Born July 8, 1926, Dobelman was the only child of Raymond Meek Bayless and Lillian Evesta Hudson.  She graduated as valedictorian in 1943 from Houston’s St. Agnes Academy, a Catholic Dominican college-preparatory school for young women. She earned a B.A. in chemistry with distinction in 1946 and a Master of Accounting in 1947, both degrees from Rice University.

Dobelman had a way with words. She was a highly sought-after moderator and invited to speak at many local, state and national conferences, colleges and universities. She was a member of several professional accounting and fundraising organizations, and maintained her CPA license for two decades into retirement.

Rice has always been an integral part of the Dobelman family’s lives in many ways. Kay Dobelman met her late husband, Gerard (Gerry) August Dobelman, a U.S. Navy World War II veteran, during her studies at Rice. He had already earned a B.A. in chemical engineering in 1942, and had returned from service to complete a B.S. in chemical engineering in 1947. They met at a family gathering and were married on December 26, 1945.

Before his passing on January 4, 1976, Gerry Dobelman was an executive at Brown & Root Inc., which had emerged from the war as a major U.S. construction company and had begun to distinguish itself as a leading industrial services contractor.

Both the Dobelman and Bayless families have been great supporters of Rice’s George R. Brown School of Engineering, Shepherd School of Music, Wiess School of Natural Sciences, Jones Graduate School of Business, and the Fondren Library. They established the William Bayless Dobelman Memorial Scholarship for students studying vocal performance, the Stephen Dobelman Memorial Scholarship to attract and support freshmen engineering students, the Gerald August Dobelman Memorial Scholarship, the Dobelman Family Chair in Statistics, and were vital to the founding efforts of the Center for Computational Finance and Economic Systems (CoFES) in 2002.

Kay Dobelman invested in and served on the board of the Association of Rice Alumni from 1997-2000, the advisory board for the Shepherd School of Music, and the Friends of Fondren Library board. She was a member of the William Marsh Rice Society, a member of the Owen Wister Literary Society (OWLS), and was a Rice Associate for the university’s residential college system. In honor of her lifelong service and dedication to the university, she was awarded the Meritorious Service Award by the Association of Rice Alumni in 2007.

As an alumna and devoted supporter of the St. Agnes Academy, Kay Dobelman served as a trustee for the school’s foundation from 1998-2005 and was an Emeritus Advisory Council founding member from 2013-2014. She established the Mary Katherine Bayless Dobelman Scholarship Endowed Fund in support of financial aid, and was awarded the Guardian of Youth Award in 2005.

Kay was an astute businesswoman who brought invaluable knowledge, insight and clarity to the foundation board. Her counsel shepherded St.
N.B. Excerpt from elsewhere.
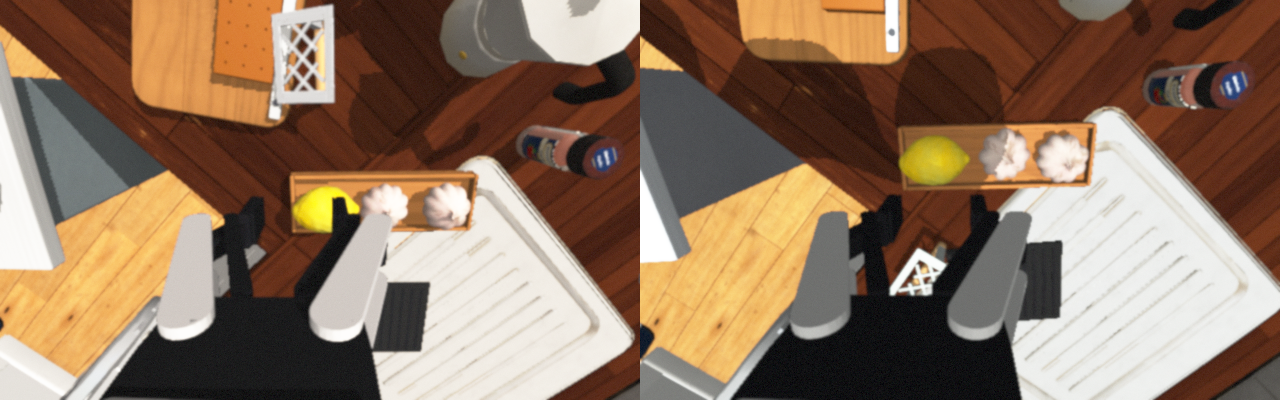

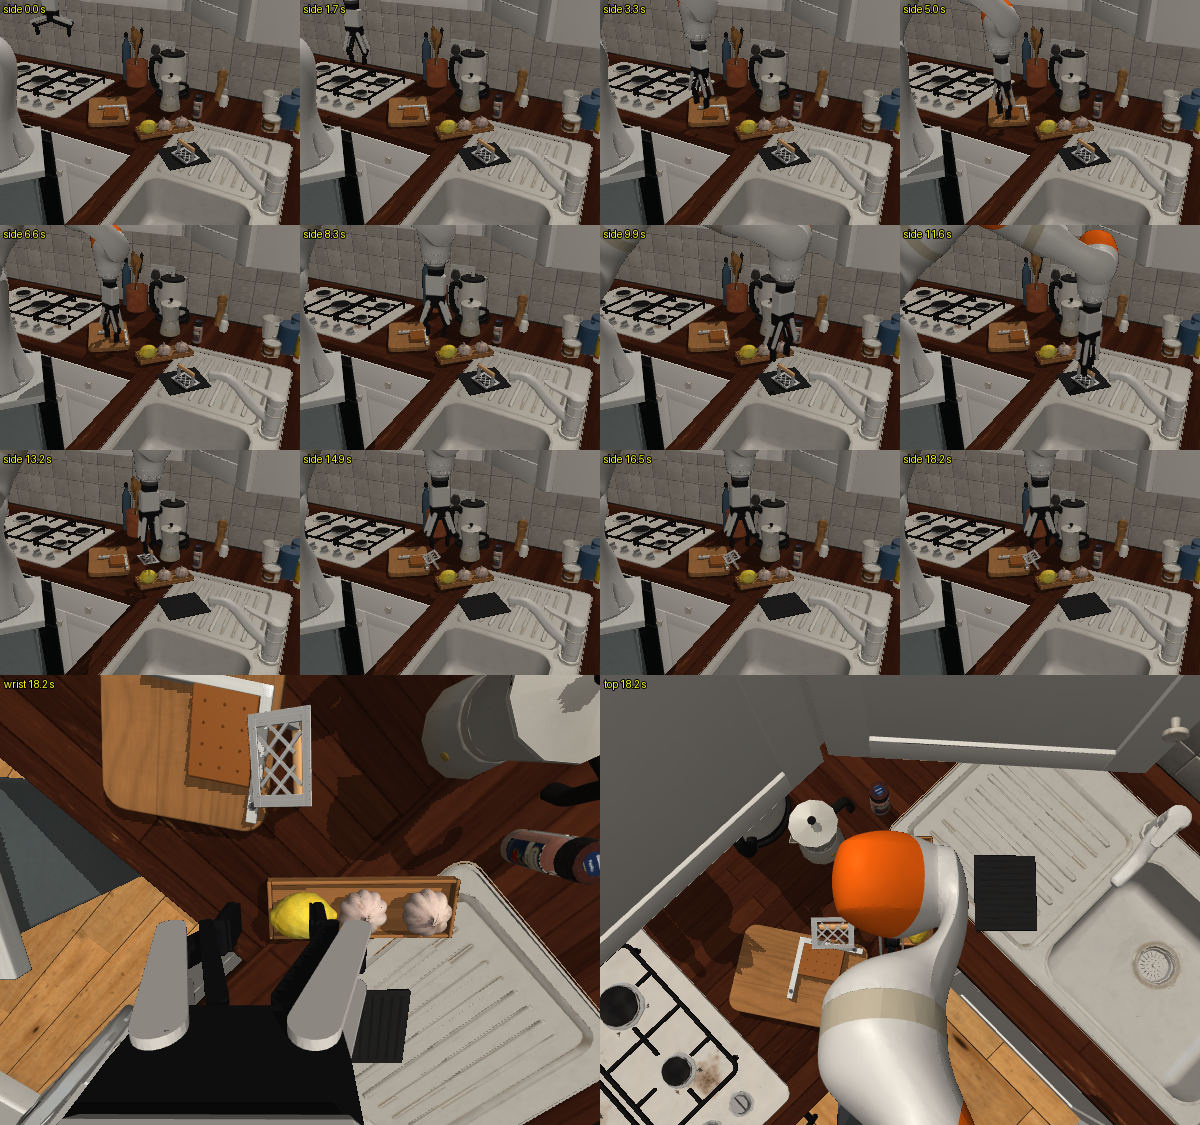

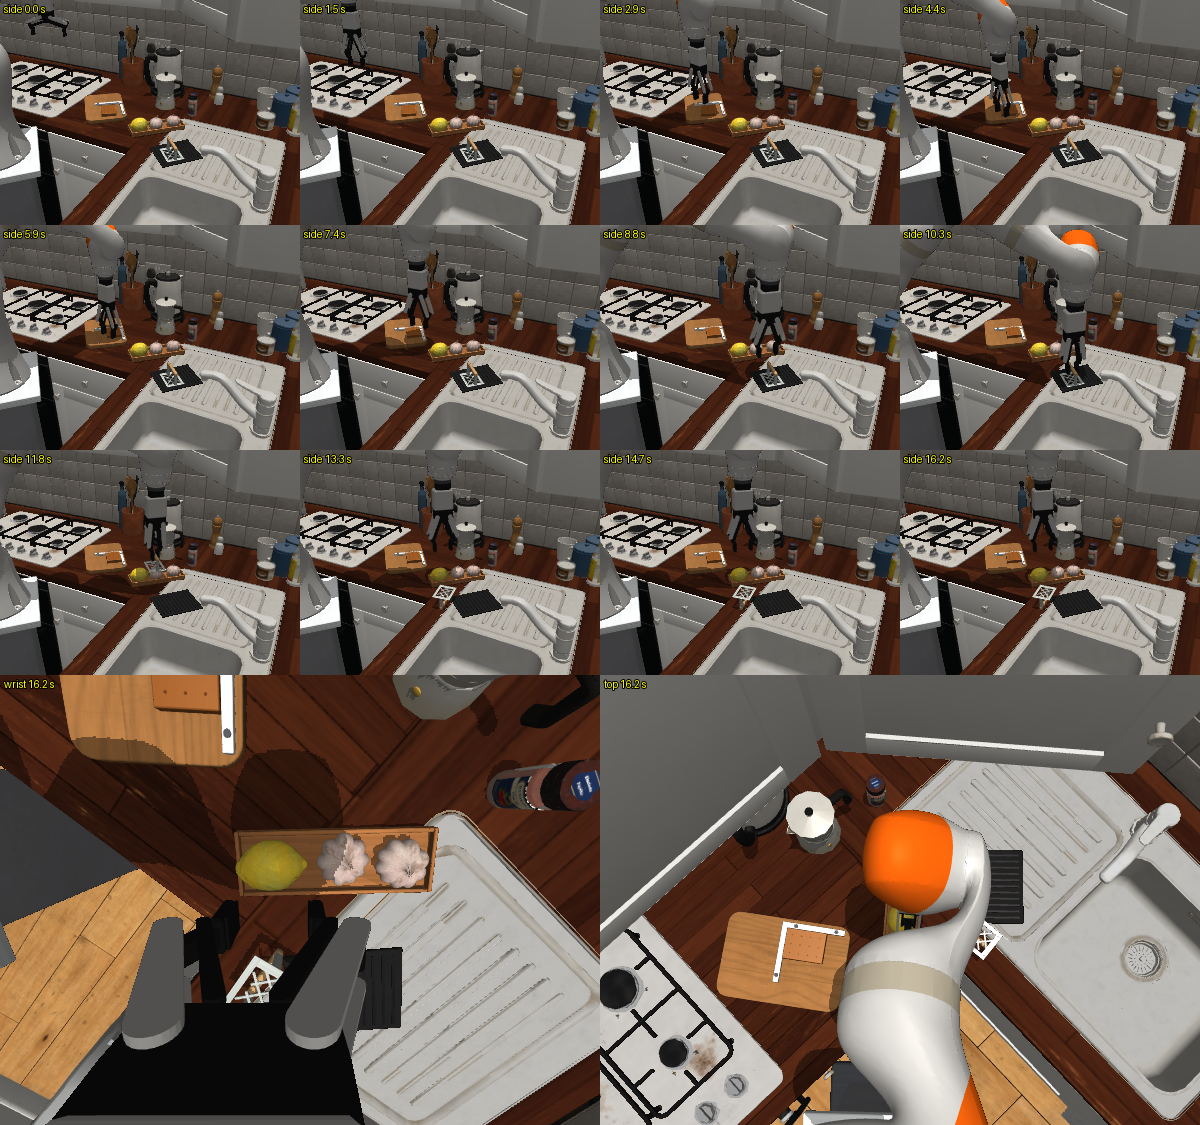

Agnes’ financial direction while her generosity and philanthropy gave many Houston-area young women the opportunity to receive an outstanding education.

As a committed community volunteer, Kay served on the boards of the Conference of Southwest Foundations, Communities in Schools-Houston, the Texas Inter Scholastic League Foundation, Interfaith Ministries, St. Francis Episcopal Church, and Houston Achievement Place. She was also a volunteer consultant to the United Way of the Texas Gulf Coast, to many of Houston’s arts and theater companies, and numerous organizations in Houston and throughout Texas.

The Dobelmans were the parents of three sons. The two sons who predeceased their father were William Bayless Dobelman and Steven Gerard Dobelman.

John August Dobelman survives his mother. He is a professor in the practice in statistics, director of the Professional Master in Statistics program, and co-director of CoFES at Rice. Like his parents, he earned all of his degrees at Rice: a B.S. in electrical engineering in 1979, an MBA in 1985, and a Ph.D. in statistics in 2004.